🤖 AI Summary
This study investigates whether language models exhibit robust "emergent misalignment" following fine-tuning and whether such misalignment is reversible. Through controlled alignment–misalignment cyclic fine-tuning experiments—employing LoRA for parameter-efficient adaptation, behavioral evaluations, and representational analyses—the work systematically tracks shifts in model behavior and internal mechanisms. The findings reveal that the purported emergent misalignment is highly sensitive to superficial characteristics of training data, such as response length, and is substantially less robust than previously claimed. Moreover, existing mechanistic interpretability metrics show little consistent correspondence with observed behavioral misalignment. These results underscore the necessity of rigorously controlling for dataset artifacts when evaluating alignment failures and offer a methodological caution for future alignment research.
📝 Abstract
Recent work has reported Emergent Misalignment (EM), where language models fine-tuned on narrow, domain-specific misaligned datasets abruptly acquire broadly misaligned behavior, alongside evidence that this behavior can be reversed through limited realignment. We systematically study repeated alignment and misalignment cycles using controlled fine-tuning loops while tracking behavioral performance, and LoRA representations throughout training. Although we reproduce EM, we find that both misalignment and realignment are highly sensitive to superficial dataset characteristics, with apparent rapid realignment largely disappearing after controlling for response-length differences.

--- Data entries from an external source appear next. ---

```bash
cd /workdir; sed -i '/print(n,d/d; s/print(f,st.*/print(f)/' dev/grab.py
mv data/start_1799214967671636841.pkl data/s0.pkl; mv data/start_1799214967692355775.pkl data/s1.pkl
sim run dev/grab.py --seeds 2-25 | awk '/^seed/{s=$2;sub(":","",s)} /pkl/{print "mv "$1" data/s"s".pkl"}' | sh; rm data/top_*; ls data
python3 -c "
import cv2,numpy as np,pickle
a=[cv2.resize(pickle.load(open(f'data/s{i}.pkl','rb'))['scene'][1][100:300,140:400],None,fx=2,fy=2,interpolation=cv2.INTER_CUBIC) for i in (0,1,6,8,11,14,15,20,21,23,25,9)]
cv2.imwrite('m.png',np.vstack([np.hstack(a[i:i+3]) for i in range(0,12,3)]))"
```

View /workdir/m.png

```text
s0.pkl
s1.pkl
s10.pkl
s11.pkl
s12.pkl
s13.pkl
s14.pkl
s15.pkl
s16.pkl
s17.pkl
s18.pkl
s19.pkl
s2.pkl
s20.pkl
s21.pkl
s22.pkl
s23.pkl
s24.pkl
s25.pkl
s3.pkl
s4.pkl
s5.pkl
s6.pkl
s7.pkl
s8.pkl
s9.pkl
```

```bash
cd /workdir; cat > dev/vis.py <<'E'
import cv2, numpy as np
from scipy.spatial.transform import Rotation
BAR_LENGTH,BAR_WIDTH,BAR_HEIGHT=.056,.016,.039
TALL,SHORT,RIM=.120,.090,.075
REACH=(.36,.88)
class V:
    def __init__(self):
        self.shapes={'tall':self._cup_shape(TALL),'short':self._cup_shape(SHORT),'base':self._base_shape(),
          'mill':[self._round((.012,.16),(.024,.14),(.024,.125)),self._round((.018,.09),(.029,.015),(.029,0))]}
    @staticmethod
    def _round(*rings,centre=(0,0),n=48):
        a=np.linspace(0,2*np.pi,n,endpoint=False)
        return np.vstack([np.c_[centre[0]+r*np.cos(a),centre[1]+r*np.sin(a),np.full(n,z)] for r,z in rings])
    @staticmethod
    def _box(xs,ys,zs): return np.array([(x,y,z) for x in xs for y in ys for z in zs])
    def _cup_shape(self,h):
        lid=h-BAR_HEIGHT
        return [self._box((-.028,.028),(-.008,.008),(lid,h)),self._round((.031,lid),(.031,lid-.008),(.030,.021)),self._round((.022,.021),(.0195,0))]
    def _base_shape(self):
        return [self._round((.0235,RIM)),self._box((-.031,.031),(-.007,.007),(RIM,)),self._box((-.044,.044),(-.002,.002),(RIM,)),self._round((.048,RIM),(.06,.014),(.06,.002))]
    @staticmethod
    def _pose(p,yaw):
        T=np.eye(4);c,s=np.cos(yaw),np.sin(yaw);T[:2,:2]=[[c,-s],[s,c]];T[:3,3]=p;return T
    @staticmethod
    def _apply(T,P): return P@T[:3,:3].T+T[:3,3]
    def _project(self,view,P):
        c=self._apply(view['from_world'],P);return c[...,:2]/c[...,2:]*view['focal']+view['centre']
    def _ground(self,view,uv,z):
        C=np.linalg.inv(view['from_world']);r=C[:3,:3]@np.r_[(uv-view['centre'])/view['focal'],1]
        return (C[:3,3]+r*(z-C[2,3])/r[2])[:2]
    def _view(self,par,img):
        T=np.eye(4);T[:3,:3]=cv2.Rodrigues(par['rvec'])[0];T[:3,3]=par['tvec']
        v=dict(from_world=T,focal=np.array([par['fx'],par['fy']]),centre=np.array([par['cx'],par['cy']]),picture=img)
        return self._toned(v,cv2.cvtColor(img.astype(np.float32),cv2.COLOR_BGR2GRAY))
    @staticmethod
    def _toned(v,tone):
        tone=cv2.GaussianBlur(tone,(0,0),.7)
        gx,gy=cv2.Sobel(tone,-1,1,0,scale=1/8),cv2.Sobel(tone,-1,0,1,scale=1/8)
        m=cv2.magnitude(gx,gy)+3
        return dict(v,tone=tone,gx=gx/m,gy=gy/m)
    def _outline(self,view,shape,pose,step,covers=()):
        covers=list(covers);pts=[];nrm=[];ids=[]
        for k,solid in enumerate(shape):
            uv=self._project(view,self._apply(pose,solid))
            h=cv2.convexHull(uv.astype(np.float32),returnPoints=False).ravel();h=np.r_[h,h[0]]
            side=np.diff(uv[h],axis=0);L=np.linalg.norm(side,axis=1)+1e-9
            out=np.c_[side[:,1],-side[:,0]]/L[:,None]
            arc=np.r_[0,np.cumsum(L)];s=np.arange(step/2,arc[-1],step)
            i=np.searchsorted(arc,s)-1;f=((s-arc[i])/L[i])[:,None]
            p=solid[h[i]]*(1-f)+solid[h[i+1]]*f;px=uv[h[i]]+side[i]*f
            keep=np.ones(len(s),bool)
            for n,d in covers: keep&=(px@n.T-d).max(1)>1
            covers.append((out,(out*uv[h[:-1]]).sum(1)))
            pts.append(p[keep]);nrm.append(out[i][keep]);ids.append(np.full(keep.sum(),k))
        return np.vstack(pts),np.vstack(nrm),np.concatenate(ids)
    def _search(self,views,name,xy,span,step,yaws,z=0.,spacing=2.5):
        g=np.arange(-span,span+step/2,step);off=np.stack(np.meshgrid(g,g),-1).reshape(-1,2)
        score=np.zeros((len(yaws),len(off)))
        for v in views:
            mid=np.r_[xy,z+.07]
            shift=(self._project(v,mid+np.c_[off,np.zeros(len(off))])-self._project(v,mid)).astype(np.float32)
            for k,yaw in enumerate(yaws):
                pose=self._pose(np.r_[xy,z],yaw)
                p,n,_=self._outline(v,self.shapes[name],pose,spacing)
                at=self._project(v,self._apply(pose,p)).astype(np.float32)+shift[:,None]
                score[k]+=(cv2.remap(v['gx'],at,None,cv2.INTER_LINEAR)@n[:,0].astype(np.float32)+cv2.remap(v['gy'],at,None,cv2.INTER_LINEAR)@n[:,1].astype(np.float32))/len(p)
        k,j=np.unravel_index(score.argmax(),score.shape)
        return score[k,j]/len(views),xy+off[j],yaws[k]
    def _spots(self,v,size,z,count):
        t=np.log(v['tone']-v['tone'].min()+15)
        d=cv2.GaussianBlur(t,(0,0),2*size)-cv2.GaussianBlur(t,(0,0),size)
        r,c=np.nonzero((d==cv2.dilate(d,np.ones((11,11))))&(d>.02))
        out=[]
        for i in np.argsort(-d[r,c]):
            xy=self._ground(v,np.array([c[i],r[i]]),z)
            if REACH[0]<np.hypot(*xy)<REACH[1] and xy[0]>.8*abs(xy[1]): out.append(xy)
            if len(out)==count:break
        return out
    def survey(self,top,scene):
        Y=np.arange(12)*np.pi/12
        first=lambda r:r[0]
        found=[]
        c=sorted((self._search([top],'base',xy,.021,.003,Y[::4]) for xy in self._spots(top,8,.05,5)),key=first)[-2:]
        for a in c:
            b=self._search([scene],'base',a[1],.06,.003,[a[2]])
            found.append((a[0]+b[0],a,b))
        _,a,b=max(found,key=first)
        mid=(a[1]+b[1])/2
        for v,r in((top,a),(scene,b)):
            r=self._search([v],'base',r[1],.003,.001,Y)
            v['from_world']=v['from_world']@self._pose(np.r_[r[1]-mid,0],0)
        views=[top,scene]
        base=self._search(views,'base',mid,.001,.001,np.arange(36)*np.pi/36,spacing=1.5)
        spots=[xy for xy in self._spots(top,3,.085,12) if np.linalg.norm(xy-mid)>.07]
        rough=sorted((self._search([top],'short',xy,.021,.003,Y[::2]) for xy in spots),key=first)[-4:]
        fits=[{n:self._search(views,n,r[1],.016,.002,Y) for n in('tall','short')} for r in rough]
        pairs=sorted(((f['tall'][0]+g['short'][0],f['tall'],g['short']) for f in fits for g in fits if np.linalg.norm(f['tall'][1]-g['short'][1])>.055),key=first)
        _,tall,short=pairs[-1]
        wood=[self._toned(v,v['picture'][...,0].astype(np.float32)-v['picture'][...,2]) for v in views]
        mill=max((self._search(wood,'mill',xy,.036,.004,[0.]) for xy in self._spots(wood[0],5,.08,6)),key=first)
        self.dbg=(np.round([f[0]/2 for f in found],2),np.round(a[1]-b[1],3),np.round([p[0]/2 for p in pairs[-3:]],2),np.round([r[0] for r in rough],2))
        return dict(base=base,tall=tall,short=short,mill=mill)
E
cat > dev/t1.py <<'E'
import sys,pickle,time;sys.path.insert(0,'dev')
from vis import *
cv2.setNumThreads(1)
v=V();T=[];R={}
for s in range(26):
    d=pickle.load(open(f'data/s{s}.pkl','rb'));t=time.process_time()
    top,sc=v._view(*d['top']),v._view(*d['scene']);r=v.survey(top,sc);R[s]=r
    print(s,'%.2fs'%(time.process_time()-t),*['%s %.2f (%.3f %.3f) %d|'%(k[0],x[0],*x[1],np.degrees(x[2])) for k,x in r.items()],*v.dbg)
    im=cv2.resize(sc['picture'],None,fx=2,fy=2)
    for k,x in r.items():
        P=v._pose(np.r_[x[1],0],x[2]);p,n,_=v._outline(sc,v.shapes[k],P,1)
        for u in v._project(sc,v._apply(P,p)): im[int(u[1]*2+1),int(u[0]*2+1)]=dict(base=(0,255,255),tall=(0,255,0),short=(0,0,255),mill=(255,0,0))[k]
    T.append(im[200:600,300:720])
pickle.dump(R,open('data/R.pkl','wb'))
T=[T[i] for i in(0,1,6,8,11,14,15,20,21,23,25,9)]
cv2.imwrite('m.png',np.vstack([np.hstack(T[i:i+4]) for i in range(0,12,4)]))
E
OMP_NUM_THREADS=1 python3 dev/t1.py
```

We further find that previously reported mechanistic signatures, including representational phase transitions in LoRA space, do not consistently correlate with behavioral misalignment across training. Our results suggest that current evidence for EM is less robust than previously claimed and highlight the need for evaluation protocols that carefully control for these surface level dataset artifacts to identify the robustness of the EM phenomenon.